Orange and Rosemary Cake

Olive oil cakes are a deeply rooted Italian baking tradition. Adding rosemary to a cake might seem a novel idea, but it really does work wonderfully with citrus flavours. You could substitute clementines, satsumas etc depending on seasonality.

This cake is gluten-free and dairy-free; light and moist, and an utter doddle to make.

Serves: 12 or more (depending on slice size)

For the cake:

  • 190ml extra-virgin olive oil (175g if weighing), plus additional for greasing the tin
  • 200g golden caster sugar
  • 5 large eggs (they should total 320g-340g when weighed in their shells)
  • 2 tablespoons finely chopped fresh rosemary (see footnote)
  • 1 large or 2 small oranges: finely grated zest, and juice (see footnote)
  • 300g gluten-free plain flour
  • 2 tsp gluten-free baking powder
  • 1/2 tsp ground cinnamon

For the glaze:

  • 1 large or 2 small oranges: finely grated zest, and juice (see footnote)
  • 300g icing sugar
  • Fresh nutmeg, grated
  • 1 tsp finely chopped fresh rosemary, for decoration


  • A 23cm / 9″ diameter round springform tin
  • Baking/parchment paper to line bottom of tin
  • 1 large and 1 small mixing bowls
  • Citrus grater and juicer
  • Chopping board and sharp knife
  • Electric mixer (hand-held or stand); or, a stick blender
  • Spatula or palette knife
  • An oven-safe plate
  • Cooling rack

Making the cake:

  1. Preheat oven to 180 C (160 C fan-assisted).
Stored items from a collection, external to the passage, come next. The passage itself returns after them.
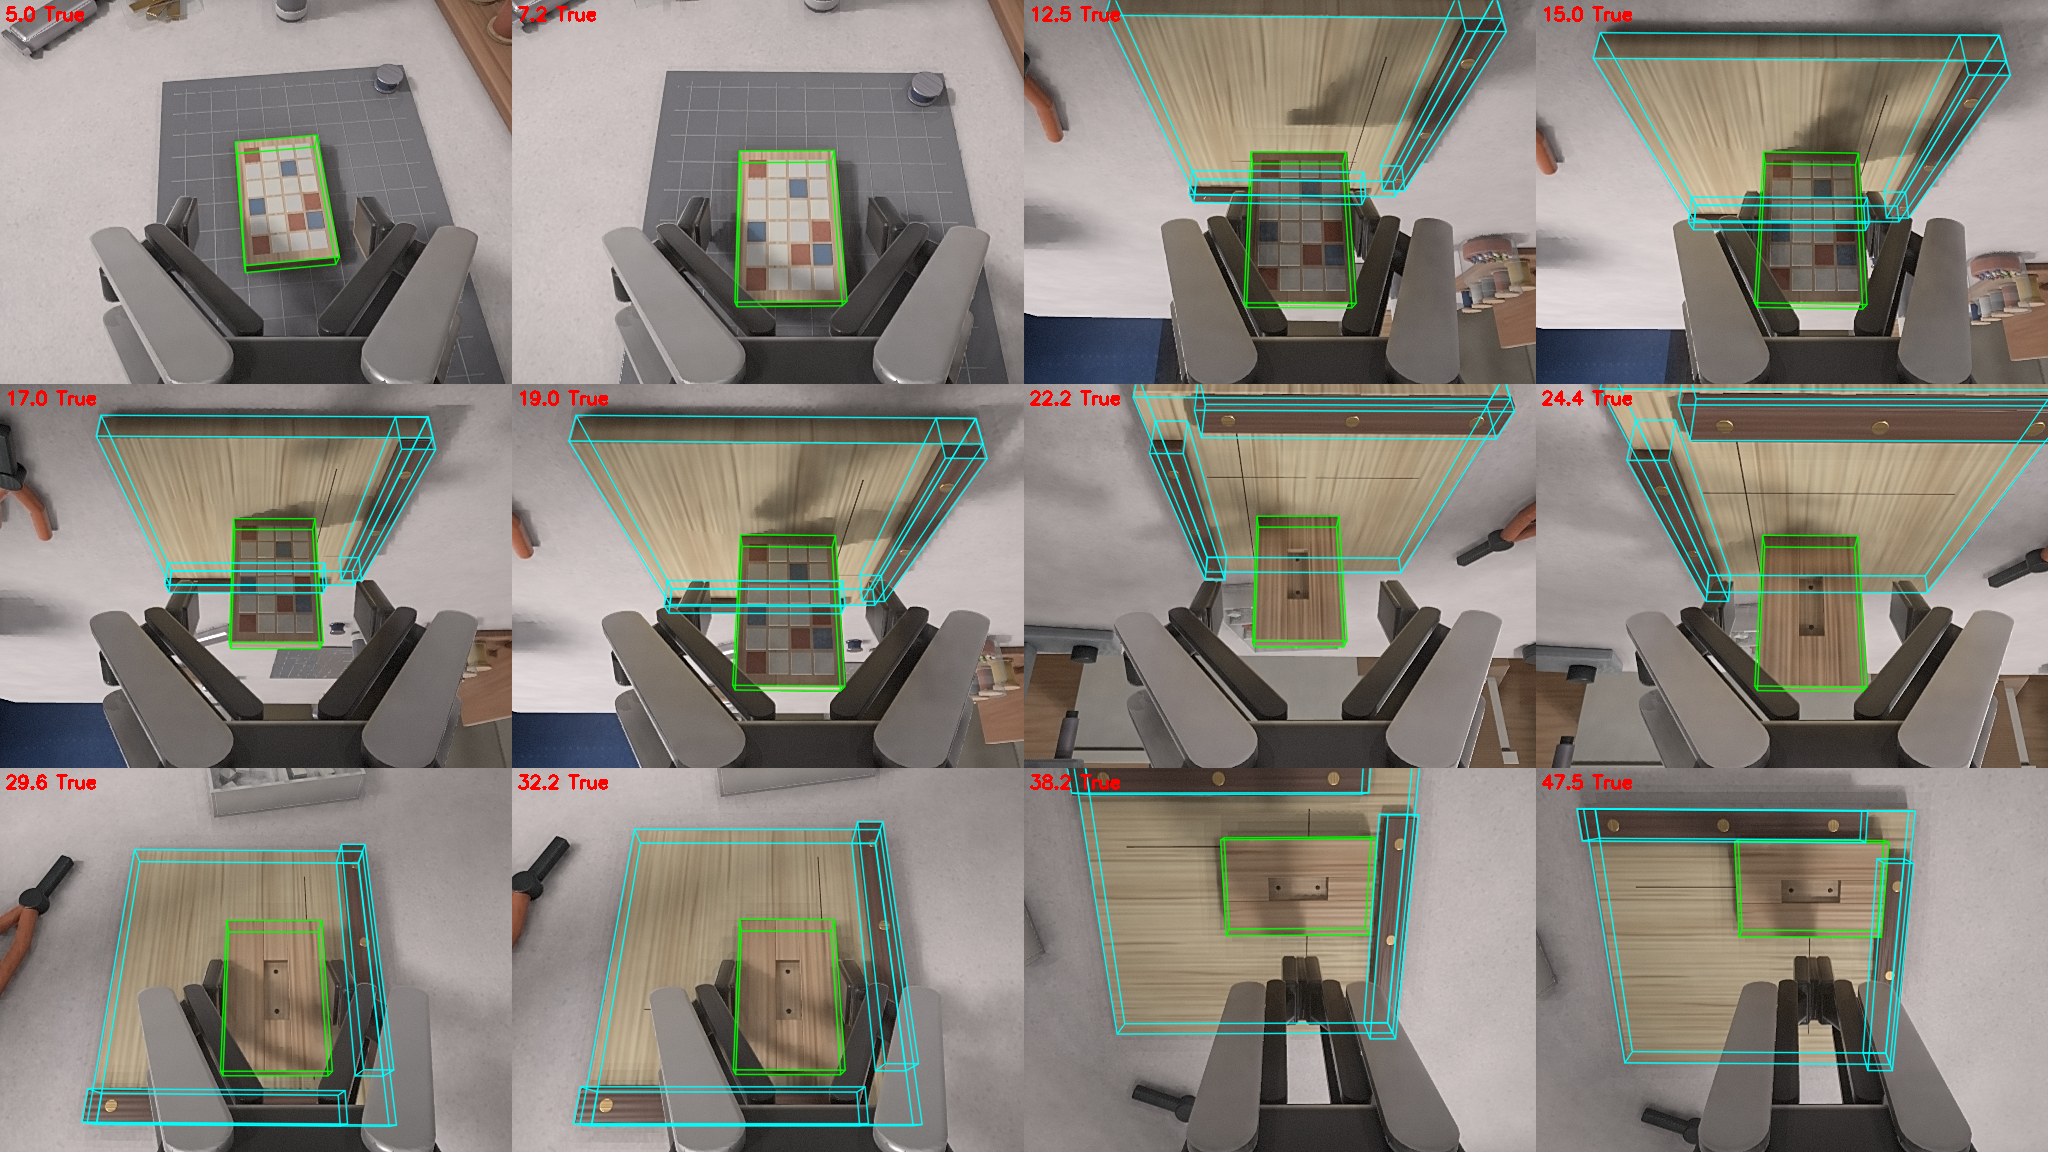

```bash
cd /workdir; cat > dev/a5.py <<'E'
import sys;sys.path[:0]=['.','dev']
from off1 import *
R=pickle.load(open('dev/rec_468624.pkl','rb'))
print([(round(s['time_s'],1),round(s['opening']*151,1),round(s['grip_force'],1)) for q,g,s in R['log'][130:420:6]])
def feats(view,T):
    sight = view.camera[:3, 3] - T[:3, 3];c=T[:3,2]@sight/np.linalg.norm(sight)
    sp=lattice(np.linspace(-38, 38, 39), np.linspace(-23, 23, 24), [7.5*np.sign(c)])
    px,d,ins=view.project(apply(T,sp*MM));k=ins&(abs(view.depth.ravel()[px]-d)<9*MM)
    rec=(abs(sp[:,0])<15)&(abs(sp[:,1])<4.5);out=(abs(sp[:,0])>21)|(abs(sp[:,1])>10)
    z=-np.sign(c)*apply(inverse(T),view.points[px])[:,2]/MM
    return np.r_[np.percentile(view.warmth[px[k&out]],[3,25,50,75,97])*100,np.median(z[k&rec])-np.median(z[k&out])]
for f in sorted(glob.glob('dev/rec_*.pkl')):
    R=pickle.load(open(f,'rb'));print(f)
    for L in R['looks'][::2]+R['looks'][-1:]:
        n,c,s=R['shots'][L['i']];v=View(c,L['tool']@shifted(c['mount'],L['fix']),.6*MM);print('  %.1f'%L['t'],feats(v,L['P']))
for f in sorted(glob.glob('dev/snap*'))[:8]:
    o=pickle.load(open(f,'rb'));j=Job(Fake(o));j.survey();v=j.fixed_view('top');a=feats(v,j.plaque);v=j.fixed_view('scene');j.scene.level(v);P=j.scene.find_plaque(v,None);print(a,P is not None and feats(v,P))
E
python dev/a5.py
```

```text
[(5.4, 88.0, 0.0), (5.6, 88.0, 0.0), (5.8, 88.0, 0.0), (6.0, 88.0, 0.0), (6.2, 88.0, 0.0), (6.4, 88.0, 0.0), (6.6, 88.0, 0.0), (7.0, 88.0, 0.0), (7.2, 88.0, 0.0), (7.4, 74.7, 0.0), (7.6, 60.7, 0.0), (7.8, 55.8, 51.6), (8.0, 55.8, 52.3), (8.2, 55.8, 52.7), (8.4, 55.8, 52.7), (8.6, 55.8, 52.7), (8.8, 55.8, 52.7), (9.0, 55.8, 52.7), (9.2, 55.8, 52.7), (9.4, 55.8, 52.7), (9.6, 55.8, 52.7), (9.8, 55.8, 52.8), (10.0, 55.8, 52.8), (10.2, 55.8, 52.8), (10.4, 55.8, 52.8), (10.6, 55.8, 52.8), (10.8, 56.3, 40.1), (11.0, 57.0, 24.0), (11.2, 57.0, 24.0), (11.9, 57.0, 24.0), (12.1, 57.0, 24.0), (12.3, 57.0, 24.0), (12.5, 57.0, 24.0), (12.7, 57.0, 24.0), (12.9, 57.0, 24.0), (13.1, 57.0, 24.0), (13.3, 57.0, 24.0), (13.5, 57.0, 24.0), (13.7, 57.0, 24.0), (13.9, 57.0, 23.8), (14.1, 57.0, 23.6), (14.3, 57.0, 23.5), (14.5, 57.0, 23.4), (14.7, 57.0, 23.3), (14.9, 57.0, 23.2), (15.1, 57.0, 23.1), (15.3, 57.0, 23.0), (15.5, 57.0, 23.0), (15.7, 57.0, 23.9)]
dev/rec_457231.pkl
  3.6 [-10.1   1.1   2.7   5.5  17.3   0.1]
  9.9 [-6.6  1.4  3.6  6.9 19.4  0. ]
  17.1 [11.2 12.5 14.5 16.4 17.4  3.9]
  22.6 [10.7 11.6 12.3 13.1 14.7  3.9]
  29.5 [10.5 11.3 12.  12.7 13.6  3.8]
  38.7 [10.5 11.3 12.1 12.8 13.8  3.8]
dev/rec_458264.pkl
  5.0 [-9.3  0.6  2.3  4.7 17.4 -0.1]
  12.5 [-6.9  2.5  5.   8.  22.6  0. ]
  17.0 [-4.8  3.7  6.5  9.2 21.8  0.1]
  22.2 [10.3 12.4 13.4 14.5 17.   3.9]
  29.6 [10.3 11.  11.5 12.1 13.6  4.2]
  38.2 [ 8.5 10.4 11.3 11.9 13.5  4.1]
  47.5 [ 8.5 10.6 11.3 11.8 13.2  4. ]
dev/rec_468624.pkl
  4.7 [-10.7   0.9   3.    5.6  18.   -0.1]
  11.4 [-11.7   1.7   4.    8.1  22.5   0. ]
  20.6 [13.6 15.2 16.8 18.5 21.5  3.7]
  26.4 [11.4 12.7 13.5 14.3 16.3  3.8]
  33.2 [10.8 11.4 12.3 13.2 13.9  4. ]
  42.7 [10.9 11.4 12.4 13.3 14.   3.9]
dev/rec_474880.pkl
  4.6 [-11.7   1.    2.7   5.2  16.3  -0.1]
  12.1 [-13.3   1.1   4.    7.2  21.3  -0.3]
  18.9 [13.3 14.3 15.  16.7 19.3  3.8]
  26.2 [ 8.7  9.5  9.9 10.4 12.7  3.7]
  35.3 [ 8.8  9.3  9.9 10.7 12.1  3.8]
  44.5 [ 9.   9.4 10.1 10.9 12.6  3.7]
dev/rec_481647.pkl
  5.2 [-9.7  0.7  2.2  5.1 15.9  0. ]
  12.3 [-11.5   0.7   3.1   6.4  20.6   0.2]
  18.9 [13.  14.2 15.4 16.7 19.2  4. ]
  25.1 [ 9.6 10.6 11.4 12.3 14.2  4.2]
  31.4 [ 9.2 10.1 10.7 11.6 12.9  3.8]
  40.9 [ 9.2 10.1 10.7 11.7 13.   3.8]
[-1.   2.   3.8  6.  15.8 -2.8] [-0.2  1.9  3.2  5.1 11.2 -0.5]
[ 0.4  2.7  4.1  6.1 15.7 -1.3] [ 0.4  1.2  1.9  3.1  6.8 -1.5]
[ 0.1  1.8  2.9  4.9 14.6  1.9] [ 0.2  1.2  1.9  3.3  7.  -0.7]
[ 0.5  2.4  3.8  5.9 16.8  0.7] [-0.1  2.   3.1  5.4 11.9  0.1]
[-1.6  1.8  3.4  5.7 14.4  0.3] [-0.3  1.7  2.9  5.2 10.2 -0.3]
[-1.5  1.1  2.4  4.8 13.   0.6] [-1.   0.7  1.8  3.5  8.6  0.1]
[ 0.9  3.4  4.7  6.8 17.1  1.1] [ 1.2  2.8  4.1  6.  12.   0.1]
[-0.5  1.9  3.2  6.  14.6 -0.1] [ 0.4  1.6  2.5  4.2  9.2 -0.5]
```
Oil the inside of the ring and the bottom of your tin, and line the bottom with baking paper, ensuring the paper covers the join of the ring; very lightly oil the top of the paper as well.
  2. Whisk the oil and sugar on medium speed in a large bowl until very light and creamy. Add the eggs one at a time, whisking continuously. Add the rosemary, orange zest, and juice, and continue whisking until fully combined and frothy.
  3. In a small bowl, manually stir the flour, baking powder, and cinnamon together with a fork. Briskly stir the dry ingredients into the wet (remember, this is gluten-free so you don’t have to worry about over-mixing; keep as much incorporated air as you can). Your batter will be thin, more like pancake batter than cake.
  4. Pour the batter into your prepared tin. Bake for 40-45 minutes, turning the tin halfway through for even baking, until the centre bounces back springily when lightly touched with your finger.
  5. Cool the cake in the tin on a cooling rack for about 10 minutes. Run a spatula or palette knife around the ring to loosen, then un-clip and lift the ring, and leave the cake to cool completely on the tin’s base.

Making the glaze:

  1. When the cake has baked, turn the oven off. Spread the orange zest on an oven-safe plate, breaking up any clumps, and place in the oven (door ajar) to dry out as the oven cools.
  2. Stir the icing sugar and orange juice together until fully combined.
  3. Turn out the fully cooled cake onto a serving plate/platter. Pour the glaze over the cake (see footnote), sprinkle over the dried orange zest, and grate some fresh nutmeg over. Sprinkle over the chopped rosemary.

Dried Herbs v Fresh?
I tested this recipe using dried rosemary, and I don’t recommend it. The pine-y aroma of fresh rosemary is really required for the cake to taste as stupendous as it should. Also, dried rosemary doesn’t bake into the batter properly and is too spiky for the topping.

Chop the fresh rosemary as finely as you can, though, as larger bits aren’t nice to bite into.

Oranges / Glaze
For the photographed cake, I used 4 small oranges (2 for the cake, 2 for the glaze), weighing between 175g and 195g each. For a thicker glaze, use only some of the orange juice (mine was more like lemon drizzle, which is what I wanted). There is enough glaze to spoon some over each served cake slice as well.

I’ve adapted Yvette van Boven’s recipe for a larger tin, and to be GF; modified the glaze and added my own twists.